At Second Reading, I spoke about the Intergenerational Fairness Forum report, which made a number of recommendations, including that the triple lock be replaced with a double lock, whereby pensions increase at the rate of average earnings or inflation, whichever is the greater. I refer to my interests as stated in the register, and in particular to my role as president of the Pensions Policy Institute. In 2019, this organisation released a report entitled Generation veXed, which found that people born between 1966 and 1980, who entered the workforce before automatic enrolment and who have worked during a challenging economic climate, have poorer levels of retirement savings when compared with the generation that went before them. This Generation X cohort have been asked to fund the current triple lock, while their ability to save for their own retirement has been, sadly, rather poor.
Retirement policy requires a balance and should not change with each electoral cycle. The situation we find ourselves in today, with the Covid-19 pandemic, is that the Government expect significant wage movement. Of course, this is due not only to the pandemic; it is due also to rising prices caused by Brexit, which will put pressure on employers to increase wages.
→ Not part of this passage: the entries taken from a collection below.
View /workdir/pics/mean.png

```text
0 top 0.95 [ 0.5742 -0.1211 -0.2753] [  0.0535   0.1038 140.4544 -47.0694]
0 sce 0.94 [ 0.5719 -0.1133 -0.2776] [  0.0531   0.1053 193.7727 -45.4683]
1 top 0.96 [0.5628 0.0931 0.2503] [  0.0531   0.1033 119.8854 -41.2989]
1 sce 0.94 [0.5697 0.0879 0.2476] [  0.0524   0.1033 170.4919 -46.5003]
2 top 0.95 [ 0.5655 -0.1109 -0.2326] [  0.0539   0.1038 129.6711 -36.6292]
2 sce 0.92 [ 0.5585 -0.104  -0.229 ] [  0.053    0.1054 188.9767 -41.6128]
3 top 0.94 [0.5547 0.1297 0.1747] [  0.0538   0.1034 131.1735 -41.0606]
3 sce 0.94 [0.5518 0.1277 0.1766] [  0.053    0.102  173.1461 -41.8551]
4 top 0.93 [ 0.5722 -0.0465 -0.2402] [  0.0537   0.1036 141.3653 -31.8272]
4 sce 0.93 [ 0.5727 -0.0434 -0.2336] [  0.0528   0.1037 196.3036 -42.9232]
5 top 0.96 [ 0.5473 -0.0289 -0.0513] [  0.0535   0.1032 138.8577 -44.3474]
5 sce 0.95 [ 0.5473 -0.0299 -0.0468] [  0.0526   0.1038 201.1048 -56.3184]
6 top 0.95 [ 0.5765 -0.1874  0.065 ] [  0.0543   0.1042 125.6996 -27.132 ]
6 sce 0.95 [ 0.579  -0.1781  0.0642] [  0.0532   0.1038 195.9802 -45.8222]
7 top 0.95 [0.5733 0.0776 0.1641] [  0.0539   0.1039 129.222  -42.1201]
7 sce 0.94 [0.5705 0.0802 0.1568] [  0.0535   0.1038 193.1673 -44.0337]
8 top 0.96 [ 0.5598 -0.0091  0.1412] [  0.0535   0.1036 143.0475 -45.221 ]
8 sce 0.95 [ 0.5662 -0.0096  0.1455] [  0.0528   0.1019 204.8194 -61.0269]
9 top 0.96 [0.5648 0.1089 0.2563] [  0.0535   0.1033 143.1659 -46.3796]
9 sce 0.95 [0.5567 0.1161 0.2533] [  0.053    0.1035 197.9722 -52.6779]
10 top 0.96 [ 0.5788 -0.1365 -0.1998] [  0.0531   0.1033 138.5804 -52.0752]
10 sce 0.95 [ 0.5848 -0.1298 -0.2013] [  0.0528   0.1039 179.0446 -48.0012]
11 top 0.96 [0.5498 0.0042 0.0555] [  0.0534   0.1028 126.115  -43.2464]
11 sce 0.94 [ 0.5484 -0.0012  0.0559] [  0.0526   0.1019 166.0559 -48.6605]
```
Amendment 3 would ensure that the link between pensions and earnings was retained, but it would allow the Secretary of State to make adjustments in situations like the one we face this year. I support the amendment as a sensible solution to the situation we are facing at the present time, but I reiterate my belief that, in future, we should abandon the triple lock and specifically the 2.5% uplift, and instead have a double lock based on earnings and inflation. If in future there is concern that earnings are again not increasing, rather than implement a 2.5% increase for pensions the Government should instead look at their economic and employment policies to ensure that earnings and pensions are both increasing at a decent rate.
My Lords, I support the amendments in the name of the noble Baroness, Lady Altmann. As I made clear earlier, I am in favour of a somewhat greater increase, but I am glad to have whatever is available. I want to make two additional points.
First, there is a lack of trust in the Government. The one way in which they could assuage that lack of trust is by accepting the noble Baroness’s amendment. They really need to explain to us what the downside is of accepting the amendment. One can understand that they do not want to do it, but they need to tell us the disadvantages of adopting the approach.
My second point is a sort of response to the noble Baroness, Lady Greengross. Characterising this as between generations is a category mistake. It is between people on low incomes and people on high incomes; it is between people without much money and people with wealth. That is the redistribution required. To characterise it in terms of generations is simply wrong.